On the Dirichlet Problem for Fully Nonlinear Elliptic Hessian Systems

TL;DR

This paper establishes existence and uniqueness of strong solutions for a class of fully nonlinear elliptic Hessian systems with Dirichlet boundary conditions, using a new ellipticity condition and extending classical inequalities.

Contribution

It introduces a weaker ellipticity condition for Hessian systems and proves well-posedness results that extend previous work under less restrictive hypotheses.

Findings

Proves well-posedness of the Dirichlet problem for fully nonlinear Hessian systems.

Extends the Miranda-Talenti inequality to vector-valued second order systems.

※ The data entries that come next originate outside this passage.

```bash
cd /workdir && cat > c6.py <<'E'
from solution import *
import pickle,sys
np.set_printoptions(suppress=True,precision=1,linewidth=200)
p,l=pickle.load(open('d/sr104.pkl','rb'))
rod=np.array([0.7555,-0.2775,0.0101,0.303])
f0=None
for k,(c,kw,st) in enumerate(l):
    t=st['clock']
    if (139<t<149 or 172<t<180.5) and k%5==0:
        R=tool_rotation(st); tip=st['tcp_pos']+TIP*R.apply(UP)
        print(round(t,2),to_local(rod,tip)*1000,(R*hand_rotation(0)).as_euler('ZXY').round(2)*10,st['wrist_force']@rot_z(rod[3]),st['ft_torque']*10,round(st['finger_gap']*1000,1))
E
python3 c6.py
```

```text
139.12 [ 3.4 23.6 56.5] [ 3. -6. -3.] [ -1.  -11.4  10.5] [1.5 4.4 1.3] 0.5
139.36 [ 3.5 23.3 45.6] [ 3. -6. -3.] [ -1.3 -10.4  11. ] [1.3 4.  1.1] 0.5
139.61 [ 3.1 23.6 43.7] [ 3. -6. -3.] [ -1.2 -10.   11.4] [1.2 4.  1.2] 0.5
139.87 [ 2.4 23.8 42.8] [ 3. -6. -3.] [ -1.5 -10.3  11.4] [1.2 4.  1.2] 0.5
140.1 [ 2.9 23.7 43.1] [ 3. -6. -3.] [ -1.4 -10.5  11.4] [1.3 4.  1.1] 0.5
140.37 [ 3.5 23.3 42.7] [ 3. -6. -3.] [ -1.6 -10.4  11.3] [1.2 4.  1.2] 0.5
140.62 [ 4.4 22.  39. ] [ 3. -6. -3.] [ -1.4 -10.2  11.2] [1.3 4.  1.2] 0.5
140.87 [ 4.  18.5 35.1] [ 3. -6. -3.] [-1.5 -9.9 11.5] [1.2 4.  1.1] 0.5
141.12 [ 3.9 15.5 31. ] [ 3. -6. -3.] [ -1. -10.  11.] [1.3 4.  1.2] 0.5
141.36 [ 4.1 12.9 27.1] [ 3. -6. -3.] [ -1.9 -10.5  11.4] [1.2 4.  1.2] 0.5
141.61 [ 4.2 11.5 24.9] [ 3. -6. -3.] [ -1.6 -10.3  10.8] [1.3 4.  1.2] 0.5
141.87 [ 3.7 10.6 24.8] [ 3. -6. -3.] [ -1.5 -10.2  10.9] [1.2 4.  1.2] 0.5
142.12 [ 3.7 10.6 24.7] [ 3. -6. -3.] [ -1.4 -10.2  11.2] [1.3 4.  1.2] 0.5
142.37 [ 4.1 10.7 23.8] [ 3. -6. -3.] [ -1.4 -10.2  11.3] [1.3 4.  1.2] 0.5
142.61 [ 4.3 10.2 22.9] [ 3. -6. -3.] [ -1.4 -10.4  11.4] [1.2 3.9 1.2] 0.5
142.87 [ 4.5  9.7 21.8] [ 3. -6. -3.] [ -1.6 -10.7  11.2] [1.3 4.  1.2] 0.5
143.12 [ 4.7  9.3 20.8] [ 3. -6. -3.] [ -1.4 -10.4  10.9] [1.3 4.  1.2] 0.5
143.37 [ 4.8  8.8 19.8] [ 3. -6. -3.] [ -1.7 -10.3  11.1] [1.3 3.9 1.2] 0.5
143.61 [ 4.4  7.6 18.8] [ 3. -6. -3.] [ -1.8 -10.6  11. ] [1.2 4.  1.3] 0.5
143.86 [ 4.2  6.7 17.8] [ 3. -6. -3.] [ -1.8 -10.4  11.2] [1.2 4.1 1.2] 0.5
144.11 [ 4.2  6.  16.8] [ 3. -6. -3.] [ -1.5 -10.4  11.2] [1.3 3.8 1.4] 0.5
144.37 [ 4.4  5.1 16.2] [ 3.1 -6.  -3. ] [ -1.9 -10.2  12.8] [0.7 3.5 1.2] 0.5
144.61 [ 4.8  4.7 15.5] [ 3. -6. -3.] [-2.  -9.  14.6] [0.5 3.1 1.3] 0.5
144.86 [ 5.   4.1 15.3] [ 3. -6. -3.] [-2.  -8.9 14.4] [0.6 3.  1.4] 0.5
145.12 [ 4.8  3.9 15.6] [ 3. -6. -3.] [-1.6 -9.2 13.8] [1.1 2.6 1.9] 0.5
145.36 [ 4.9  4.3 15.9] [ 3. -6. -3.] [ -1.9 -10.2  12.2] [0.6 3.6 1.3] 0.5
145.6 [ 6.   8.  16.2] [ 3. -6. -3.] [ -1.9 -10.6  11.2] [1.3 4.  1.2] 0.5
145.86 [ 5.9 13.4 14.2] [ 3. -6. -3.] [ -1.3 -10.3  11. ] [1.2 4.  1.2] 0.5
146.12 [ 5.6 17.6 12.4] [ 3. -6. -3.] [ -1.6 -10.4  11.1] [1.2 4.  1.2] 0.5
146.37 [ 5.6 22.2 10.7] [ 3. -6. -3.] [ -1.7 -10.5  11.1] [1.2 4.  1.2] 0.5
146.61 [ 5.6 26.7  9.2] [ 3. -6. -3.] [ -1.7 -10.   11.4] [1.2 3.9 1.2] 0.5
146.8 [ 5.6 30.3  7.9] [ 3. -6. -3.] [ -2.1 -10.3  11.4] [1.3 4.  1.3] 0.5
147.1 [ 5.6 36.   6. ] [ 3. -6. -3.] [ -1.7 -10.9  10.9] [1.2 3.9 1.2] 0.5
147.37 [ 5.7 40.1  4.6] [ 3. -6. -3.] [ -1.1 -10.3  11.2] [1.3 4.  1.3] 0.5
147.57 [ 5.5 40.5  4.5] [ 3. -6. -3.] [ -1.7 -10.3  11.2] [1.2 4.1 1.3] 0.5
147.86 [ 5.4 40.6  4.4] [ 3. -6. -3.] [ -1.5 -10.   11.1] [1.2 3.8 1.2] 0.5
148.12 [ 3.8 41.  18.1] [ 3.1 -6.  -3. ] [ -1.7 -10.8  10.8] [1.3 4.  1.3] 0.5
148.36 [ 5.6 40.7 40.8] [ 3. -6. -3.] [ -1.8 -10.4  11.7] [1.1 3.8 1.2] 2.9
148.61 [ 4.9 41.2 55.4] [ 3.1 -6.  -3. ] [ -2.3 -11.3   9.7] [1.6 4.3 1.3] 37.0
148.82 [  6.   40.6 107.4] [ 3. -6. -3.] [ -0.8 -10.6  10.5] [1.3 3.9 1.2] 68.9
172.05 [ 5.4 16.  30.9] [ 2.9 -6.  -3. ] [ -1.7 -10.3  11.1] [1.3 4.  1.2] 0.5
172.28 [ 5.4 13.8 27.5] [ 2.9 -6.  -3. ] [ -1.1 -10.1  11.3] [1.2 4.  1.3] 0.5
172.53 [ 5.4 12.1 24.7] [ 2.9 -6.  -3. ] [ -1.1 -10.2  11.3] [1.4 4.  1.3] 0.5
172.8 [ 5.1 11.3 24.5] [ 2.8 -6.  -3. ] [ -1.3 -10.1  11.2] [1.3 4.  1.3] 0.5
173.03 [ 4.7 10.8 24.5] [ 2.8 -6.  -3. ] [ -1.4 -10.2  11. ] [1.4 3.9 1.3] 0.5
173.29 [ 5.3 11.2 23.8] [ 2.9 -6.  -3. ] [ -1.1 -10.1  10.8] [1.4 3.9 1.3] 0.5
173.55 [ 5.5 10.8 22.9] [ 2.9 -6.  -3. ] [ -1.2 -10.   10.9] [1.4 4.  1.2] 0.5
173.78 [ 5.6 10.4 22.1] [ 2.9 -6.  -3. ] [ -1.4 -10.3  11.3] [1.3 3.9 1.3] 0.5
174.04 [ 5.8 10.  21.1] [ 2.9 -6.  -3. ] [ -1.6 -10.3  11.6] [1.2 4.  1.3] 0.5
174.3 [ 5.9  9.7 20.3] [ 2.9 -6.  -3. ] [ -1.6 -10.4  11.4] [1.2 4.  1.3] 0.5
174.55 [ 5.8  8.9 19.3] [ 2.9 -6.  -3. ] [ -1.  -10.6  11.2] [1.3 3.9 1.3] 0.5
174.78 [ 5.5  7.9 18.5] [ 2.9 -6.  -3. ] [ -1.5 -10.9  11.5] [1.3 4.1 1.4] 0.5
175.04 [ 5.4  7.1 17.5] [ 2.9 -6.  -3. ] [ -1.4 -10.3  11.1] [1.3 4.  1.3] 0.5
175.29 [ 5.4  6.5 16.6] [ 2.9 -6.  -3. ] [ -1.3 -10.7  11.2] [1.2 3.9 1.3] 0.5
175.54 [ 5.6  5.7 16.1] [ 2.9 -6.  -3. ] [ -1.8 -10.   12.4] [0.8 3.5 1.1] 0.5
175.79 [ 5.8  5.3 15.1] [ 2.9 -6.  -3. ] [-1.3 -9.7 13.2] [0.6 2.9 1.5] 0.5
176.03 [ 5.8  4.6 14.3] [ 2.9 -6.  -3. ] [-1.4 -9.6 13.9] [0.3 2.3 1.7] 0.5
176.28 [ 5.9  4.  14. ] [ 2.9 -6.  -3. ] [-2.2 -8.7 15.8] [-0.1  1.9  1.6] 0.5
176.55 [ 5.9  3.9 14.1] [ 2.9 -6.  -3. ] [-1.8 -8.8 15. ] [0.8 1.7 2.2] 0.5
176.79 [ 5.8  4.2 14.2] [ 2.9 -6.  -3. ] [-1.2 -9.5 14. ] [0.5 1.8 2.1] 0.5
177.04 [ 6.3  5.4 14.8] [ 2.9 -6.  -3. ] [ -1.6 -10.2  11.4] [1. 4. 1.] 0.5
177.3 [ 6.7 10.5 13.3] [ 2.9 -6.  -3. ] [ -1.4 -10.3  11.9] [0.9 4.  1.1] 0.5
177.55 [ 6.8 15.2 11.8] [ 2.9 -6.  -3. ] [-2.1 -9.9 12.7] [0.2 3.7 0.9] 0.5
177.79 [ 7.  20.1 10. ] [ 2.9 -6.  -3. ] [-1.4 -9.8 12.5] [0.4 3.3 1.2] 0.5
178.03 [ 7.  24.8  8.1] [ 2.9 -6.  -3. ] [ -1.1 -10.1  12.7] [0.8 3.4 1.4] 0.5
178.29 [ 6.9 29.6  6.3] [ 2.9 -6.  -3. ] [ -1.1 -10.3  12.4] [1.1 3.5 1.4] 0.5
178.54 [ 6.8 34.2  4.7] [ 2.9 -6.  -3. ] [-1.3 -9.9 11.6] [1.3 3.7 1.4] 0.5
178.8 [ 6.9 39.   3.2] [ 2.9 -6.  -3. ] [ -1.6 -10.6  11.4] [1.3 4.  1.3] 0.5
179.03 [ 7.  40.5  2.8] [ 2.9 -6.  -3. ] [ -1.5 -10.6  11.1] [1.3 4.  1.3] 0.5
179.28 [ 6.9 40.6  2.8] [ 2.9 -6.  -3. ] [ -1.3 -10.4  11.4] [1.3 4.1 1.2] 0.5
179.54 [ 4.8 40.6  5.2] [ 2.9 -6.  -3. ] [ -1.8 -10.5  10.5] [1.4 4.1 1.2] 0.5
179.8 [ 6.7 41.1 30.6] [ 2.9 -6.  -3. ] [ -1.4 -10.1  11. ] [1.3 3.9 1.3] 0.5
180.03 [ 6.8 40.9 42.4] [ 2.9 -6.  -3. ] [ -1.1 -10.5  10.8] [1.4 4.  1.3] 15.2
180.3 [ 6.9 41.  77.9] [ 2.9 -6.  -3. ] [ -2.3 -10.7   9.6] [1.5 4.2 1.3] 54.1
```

Introduces a new ellipticity condition weaker than classical Campanato's.

Abstract

We consider the problem of existence and uniqueness of strong solutions $u: \Omega \subset \mathbb{R}^n \longrightarrow \mathbb{R}^N$ in $(H^{2}\cap H^{1}_0)(\Omega)^N$ to the problem \[\label{1} \tag{1} \left\{ \begin{array}{l} F(\cdot,D^2u ) \,=\, f, \ \ \text{ in }\Omega,\\ \hspace{31pt} u\,=\, 0, \ \ \text{ on }\partial \Omega, \end{array} \right. \] when $ f\in L^2(\Omega)^N$, $F$ is a Carath\'eodory map and $\Omega$ is convex. \eqref{1} has been considered by several authors, firstly by Campanato and under Campanato's ellipticity condition. By employing a new weaker notion of ellipticity introduced in recent work of the author [K2] for the respective global problem on $\mathbb{R}^n$, we prove well-posedness of \eqref{1}. Our result extends existing ones under hypotheses weaker than those known previously. An essential part of our analysis in an extension of the classical Miranda-Talenti inequality to the vector case of 2nd order linear hessian systems with rank-one convex coefficients.